With the twenty-twenty hindsight of the armchair strategist in the 1990s, one can cavil at Inoue’s diagnosis of and prescriptions for the Japanese navy’s doctrinal ills. He was obviously wrong, for example, about land-based aircraft superseding aircraft carriers. Yet, obviously, also with the advantage of hindsight, it is clear that Inoue was far more right about the nature of the coming naval war in the Pacific than he was wrong. Certainly, his critique was a much more accurate assessment of its realities than any of the thinking in the Japanese naval high command up to that point. Ultimately, what marks Inoue as a clairvoyant of sorts is that he saw the war not in tactical, but in strategic terms. No single battle, no single weapon, would determine the outcome, but rather an array of balanced forces operating and cooperating in all three dimensions of naval war—air, surface, and subsurface. Even then, he saw, the struggle would be long and desperate and, for Japan, at great odds.

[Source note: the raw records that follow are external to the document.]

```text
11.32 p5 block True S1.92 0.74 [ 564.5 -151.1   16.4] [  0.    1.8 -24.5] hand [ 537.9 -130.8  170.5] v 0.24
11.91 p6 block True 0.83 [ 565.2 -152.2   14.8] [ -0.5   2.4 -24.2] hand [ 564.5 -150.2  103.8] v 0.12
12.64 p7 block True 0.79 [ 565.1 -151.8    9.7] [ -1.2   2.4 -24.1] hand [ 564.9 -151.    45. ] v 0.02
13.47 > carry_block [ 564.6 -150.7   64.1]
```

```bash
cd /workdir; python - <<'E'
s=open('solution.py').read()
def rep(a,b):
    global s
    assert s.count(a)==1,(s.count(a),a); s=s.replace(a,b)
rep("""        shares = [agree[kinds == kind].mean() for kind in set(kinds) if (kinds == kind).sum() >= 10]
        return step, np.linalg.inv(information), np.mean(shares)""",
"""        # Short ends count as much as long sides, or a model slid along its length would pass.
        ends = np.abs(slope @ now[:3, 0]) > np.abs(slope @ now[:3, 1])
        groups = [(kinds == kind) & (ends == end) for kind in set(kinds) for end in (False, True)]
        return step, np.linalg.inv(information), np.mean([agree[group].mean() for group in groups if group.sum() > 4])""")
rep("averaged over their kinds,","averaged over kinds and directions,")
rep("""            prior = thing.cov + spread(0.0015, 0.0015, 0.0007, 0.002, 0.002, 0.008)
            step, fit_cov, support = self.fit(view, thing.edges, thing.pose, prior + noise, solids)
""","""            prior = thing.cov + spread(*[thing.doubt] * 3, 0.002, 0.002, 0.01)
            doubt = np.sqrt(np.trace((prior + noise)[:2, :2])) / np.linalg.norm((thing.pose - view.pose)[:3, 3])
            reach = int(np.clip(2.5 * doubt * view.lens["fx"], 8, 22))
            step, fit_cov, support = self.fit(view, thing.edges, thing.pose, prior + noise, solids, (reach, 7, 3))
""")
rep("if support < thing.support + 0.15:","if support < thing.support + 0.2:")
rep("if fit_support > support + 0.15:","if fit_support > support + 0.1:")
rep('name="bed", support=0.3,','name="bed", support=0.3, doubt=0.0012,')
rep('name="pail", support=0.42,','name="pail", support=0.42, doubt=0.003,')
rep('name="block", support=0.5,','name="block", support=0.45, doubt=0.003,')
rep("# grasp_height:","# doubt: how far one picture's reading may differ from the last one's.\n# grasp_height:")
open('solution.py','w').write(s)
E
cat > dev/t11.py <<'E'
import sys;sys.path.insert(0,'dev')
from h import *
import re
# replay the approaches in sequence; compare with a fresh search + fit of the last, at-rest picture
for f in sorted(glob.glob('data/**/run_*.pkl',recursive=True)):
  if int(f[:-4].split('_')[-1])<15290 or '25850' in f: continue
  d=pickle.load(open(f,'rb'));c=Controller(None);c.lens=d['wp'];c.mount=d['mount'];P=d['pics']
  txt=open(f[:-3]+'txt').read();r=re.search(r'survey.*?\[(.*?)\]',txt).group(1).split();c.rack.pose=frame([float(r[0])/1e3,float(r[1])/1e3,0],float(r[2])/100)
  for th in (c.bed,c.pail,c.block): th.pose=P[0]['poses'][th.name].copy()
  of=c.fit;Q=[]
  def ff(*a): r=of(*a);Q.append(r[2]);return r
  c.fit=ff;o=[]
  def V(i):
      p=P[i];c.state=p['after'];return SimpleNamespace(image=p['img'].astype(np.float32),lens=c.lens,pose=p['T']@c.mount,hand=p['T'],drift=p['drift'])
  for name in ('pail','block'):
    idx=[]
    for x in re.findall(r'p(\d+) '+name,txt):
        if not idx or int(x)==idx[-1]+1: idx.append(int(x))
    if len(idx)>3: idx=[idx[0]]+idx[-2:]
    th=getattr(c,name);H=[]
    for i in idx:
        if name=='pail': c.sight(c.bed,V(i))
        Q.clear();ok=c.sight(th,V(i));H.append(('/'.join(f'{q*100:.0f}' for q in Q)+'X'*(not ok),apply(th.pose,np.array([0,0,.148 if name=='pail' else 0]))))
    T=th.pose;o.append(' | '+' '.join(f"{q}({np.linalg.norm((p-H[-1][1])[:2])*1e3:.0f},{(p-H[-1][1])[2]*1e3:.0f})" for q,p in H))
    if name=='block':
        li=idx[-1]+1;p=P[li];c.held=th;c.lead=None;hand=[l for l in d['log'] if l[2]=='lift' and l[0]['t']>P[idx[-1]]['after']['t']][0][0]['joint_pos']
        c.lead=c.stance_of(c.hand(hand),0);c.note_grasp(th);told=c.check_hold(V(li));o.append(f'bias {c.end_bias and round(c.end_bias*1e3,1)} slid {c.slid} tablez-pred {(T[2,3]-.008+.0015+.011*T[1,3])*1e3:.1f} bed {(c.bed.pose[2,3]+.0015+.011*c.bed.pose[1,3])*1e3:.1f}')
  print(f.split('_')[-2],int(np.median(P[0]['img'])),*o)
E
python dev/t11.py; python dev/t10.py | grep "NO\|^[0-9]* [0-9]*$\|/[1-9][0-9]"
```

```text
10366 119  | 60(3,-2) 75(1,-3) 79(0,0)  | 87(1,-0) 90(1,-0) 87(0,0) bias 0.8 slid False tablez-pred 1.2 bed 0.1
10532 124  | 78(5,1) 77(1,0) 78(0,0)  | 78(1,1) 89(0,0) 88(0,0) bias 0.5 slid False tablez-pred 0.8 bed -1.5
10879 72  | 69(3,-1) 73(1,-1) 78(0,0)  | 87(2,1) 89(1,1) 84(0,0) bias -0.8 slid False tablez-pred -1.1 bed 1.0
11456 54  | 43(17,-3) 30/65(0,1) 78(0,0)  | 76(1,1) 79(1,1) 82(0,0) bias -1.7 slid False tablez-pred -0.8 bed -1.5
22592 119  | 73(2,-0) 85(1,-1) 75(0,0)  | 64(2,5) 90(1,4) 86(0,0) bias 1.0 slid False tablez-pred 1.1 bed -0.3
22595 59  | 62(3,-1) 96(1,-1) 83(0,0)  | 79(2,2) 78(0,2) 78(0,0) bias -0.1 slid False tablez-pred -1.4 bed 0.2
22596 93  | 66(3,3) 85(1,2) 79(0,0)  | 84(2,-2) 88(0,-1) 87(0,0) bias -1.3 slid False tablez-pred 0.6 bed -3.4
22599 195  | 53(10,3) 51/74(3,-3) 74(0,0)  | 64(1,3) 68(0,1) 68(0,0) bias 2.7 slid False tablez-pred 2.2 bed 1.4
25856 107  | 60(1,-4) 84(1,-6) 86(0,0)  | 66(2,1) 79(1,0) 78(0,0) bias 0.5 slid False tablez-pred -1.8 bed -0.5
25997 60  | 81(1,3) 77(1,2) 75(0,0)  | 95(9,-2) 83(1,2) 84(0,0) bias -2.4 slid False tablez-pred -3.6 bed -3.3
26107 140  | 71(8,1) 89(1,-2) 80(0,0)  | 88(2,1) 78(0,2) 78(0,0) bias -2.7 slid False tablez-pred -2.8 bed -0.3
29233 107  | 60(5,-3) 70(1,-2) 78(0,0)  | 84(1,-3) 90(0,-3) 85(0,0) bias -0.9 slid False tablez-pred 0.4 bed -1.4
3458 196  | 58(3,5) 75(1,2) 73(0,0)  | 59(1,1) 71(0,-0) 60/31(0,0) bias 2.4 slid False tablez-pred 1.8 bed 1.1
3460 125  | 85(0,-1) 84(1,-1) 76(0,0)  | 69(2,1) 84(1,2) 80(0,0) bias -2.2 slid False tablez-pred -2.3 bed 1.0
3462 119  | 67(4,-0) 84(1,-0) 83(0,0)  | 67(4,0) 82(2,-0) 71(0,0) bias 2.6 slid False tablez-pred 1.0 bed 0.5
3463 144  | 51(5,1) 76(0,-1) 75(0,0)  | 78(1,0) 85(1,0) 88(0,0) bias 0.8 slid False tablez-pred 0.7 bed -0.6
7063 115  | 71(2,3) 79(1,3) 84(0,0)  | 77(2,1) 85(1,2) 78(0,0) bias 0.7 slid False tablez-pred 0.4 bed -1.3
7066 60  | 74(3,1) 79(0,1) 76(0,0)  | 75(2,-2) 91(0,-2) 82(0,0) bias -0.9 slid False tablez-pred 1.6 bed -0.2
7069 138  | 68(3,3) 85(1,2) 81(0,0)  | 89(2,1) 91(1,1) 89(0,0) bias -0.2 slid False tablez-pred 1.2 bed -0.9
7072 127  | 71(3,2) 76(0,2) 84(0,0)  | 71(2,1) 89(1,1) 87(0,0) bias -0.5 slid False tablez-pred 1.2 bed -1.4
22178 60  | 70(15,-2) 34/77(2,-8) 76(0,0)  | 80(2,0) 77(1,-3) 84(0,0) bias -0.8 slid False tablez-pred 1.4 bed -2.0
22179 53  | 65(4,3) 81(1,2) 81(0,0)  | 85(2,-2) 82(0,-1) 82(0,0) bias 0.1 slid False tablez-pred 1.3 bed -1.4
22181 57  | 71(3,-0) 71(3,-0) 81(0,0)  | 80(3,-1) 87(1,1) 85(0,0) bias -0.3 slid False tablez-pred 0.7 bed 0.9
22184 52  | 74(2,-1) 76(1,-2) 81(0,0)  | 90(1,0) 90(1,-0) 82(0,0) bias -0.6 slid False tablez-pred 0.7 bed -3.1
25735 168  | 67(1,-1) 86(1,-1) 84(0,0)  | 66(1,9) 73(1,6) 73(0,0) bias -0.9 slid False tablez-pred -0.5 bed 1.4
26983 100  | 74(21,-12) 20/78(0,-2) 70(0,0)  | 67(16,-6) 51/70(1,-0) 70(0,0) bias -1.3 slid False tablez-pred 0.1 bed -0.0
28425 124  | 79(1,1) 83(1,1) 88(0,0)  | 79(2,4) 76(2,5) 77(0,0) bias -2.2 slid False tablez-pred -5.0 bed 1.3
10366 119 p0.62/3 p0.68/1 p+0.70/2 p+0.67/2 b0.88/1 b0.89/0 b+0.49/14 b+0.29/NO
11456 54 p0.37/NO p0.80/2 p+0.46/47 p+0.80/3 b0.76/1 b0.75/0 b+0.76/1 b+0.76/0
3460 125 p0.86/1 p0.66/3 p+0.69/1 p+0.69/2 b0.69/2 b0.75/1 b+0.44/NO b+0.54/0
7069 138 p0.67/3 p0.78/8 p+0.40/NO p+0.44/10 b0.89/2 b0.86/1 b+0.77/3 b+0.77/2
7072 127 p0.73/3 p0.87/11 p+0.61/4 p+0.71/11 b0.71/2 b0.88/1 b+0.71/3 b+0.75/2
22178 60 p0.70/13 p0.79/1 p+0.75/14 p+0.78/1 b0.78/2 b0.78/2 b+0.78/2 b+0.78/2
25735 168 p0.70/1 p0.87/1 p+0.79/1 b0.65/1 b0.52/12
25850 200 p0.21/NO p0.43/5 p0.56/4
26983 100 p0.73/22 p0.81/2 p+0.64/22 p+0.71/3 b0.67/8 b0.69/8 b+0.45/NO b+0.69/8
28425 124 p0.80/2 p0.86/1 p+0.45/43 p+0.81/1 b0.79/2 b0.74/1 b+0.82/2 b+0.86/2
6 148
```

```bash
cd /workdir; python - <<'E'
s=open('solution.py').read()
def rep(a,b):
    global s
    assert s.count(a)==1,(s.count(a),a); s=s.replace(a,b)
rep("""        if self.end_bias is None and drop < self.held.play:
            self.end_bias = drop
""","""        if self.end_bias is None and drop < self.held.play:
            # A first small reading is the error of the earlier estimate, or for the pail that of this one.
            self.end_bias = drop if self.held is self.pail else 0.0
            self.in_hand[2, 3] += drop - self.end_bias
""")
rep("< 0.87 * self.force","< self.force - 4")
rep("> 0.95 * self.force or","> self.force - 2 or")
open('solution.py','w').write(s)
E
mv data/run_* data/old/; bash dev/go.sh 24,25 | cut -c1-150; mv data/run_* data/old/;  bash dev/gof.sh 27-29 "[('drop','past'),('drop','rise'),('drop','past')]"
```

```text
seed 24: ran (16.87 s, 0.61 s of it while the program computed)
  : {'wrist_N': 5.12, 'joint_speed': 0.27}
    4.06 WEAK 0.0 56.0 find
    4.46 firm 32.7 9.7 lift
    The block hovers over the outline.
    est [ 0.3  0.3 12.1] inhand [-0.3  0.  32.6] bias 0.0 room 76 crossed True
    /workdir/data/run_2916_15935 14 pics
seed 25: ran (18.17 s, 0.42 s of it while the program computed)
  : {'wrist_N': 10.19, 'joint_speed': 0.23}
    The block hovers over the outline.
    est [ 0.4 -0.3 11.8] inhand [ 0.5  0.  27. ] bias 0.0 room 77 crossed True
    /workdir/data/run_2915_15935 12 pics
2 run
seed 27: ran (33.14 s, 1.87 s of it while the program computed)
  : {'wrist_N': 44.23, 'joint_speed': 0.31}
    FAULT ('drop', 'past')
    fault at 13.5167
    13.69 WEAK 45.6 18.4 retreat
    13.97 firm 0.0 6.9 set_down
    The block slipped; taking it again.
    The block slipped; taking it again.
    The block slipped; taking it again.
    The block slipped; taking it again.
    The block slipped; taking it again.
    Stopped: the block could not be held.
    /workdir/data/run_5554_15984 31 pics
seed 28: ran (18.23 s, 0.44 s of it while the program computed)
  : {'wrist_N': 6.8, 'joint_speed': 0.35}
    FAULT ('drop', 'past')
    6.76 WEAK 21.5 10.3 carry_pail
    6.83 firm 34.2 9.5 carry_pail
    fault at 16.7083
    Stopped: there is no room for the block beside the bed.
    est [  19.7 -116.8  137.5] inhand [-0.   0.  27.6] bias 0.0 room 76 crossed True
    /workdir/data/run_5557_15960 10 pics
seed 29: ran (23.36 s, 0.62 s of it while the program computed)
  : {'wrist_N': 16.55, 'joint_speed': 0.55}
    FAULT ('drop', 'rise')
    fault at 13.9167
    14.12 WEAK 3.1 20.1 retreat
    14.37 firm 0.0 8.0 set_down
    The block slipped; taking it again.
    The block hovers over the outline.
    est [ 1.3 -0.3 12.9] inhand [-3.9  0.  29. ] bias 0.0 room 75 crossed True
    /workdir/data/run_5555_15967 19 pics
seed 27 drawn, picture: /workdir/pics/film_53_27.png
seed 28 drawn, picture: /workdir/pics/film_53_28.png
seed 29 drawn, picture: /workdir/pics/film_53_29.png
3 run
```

Evans, David C.; Peattie, David. Kaigun: Strategy, Tactics, and Technology in the Imperial Japanese Navy, 1887-1941 (pp. 482-483). Naval Institute Press. Kindle Edition.
 
Savo was all that he had going for him, really.
Thing that got him sidelined that he made waves with high command and was strongly opposed to the dispersal of force to the peripheries, which included the Solomons operations he was in command of. Despite his ability it was perceived as disloyalty by certain HQ cliches, resulting in his removal.